Some say they cry more.

Some say they’re more easily hurt.

Others say they feel softer than they used to.

The word that comes up most often, though, is sensitive.

Usually followed by an apology.

As if sensitivity were evidence of failure.

As if being moved by things is somehow less admirable than being unaffected by them.

Yet the women saying this are often the strongest people I know.

They’re the women everyone else relies on.

The women who show up.

The women who keep going.

The women who have spent decades carrying far more than anyone realizes.

It seems strange to call them fragile simply because they now tear up during a television commercial.

Of course hormones play a role. Sleep plays a role too, and anyone who has stared at the ceiling at three in the morning knows exactly how much harder life feels when you’re exhausted.

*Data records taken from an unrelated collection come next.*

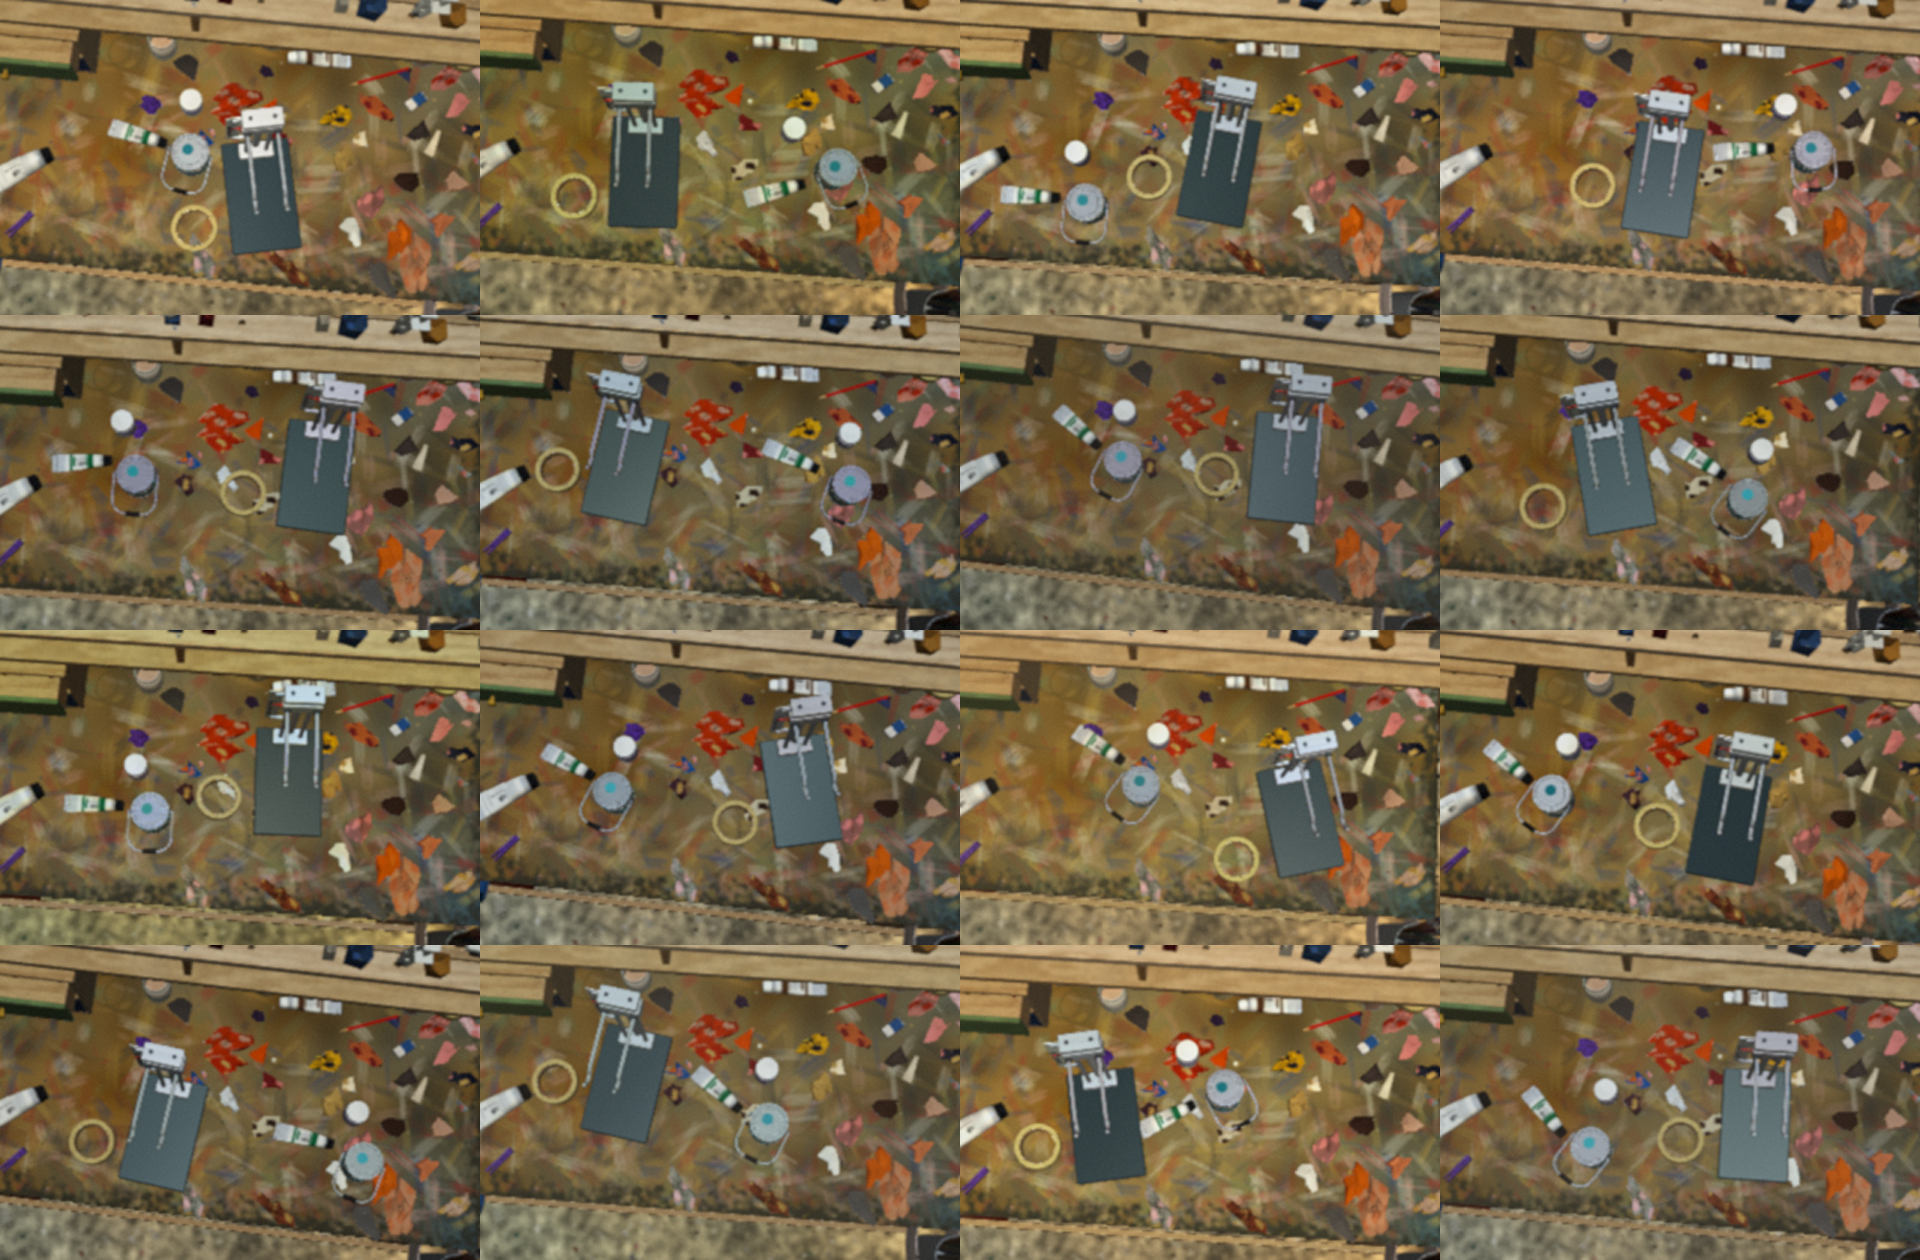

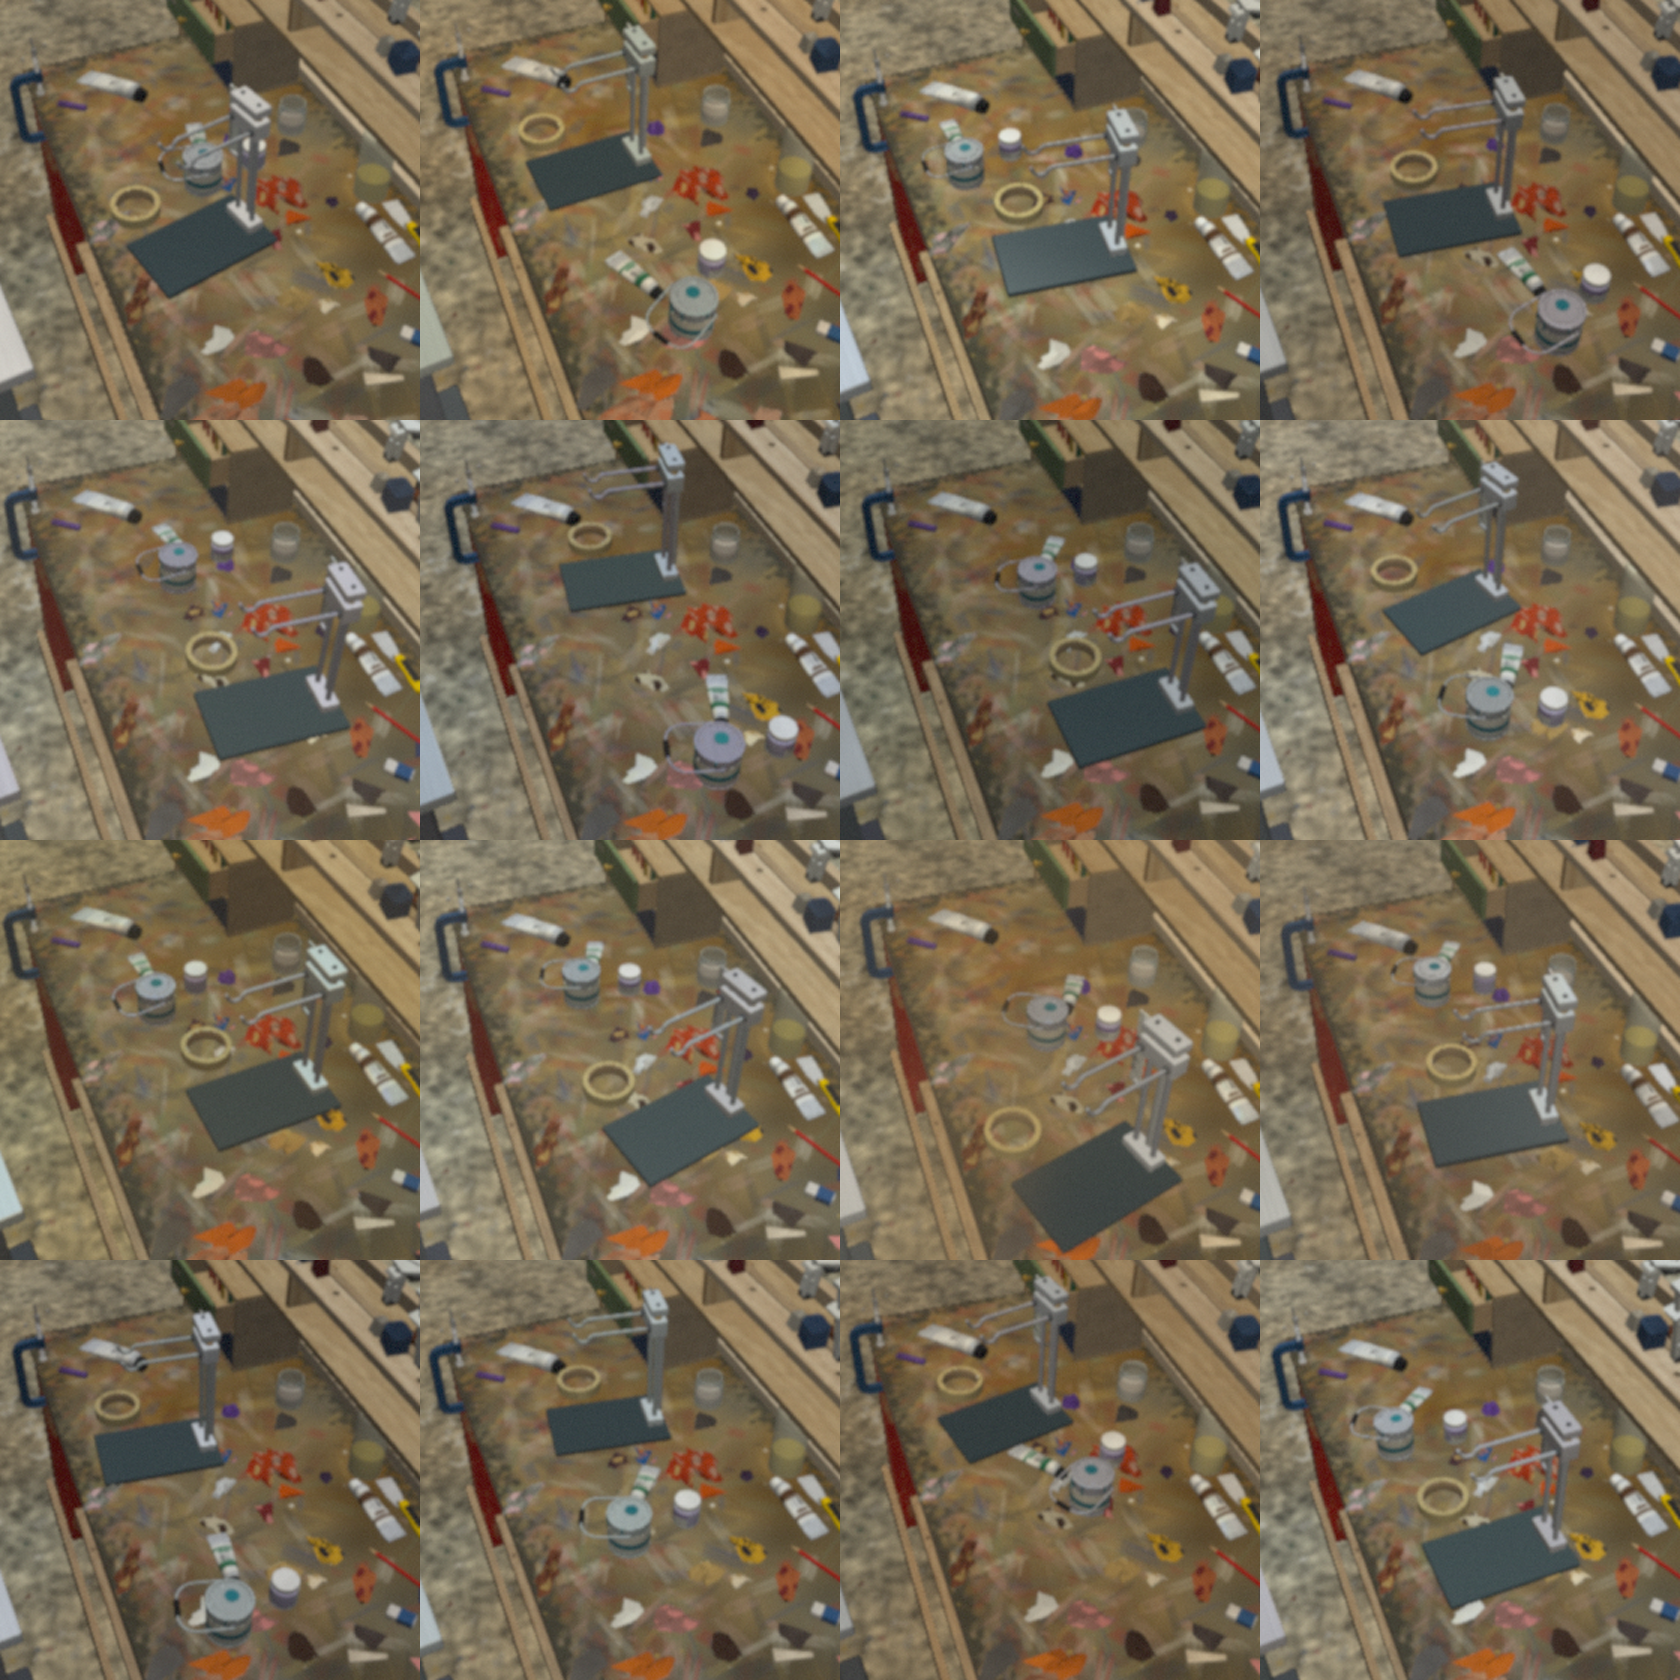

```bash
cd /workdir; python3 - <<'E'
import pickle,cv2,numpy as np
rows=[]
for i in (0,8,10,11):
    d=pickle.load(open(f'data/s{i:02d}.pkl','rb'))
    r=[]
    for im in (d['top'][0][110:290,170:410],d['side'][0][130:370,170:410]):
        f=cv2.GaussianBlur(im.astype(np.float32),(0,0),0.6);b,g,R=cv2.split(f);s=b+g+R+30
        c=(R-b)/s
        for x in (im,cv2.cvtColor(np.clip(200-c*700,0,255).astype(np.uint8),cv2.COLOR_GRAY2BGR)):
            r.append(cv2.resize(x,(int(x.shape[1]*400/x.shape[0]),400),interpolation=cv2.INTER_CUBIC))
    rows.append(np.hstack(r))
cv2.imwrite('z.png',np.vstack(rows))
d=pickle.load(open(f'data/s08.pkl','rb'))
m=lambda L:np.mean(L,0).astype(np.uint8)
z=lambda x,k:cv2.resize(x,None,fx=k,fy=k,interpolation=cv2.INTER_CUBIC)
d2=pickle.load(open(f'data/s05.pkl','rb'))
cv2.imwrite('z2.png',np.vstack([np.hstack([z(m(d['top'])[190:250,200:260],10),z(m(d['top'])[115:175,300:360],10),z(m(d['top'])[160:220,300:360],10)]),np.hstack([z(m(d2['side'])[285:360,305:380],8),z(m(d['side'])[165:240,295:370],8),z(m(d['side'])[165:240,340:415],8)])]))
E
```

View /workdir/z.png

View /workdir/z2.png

But I don’t think biology tells the whole story.

I think some of what we’re experiencing is awareness.

The awareness that time is moving.

The awareness that people we love are aging.

The awareness that certain chapters are ending whether we’re ready or not.

The awareness that our own needs deserve a place at the table after years of sitting quietly in the corner.

None of that is easy.

But neither is it a sign that we’re falling apart.

If anything, it may be a sign that we’re paying attention.

Noticing.

Feeling.

Allowing ourselves to experience things we once rushed past on the way to the next obligation.

Which brings me back to the coffee mug.

The truth is, I wasn’t crying about the mug.

I was tired.

I was overwhelmed.

I was carrying things I hadn’t fully acknowledged.

The missing mug simply happened to be where the feelings finally caught up with me.

And I suspect that’s true for a lot of us.

The tears aren’t always about the thing that triggered them.

They’re often about everything that came before it.

Once I understood that, I stopped worrying quite so much about why I was suddenly emotional.

I stopped treating every tear like a problem that needed solving.

And I started seeing it for what it often was:

A reminder that I’m human.

A little more aware than I used to be.

And perhaps, in its own unexpected way, a little more honest too.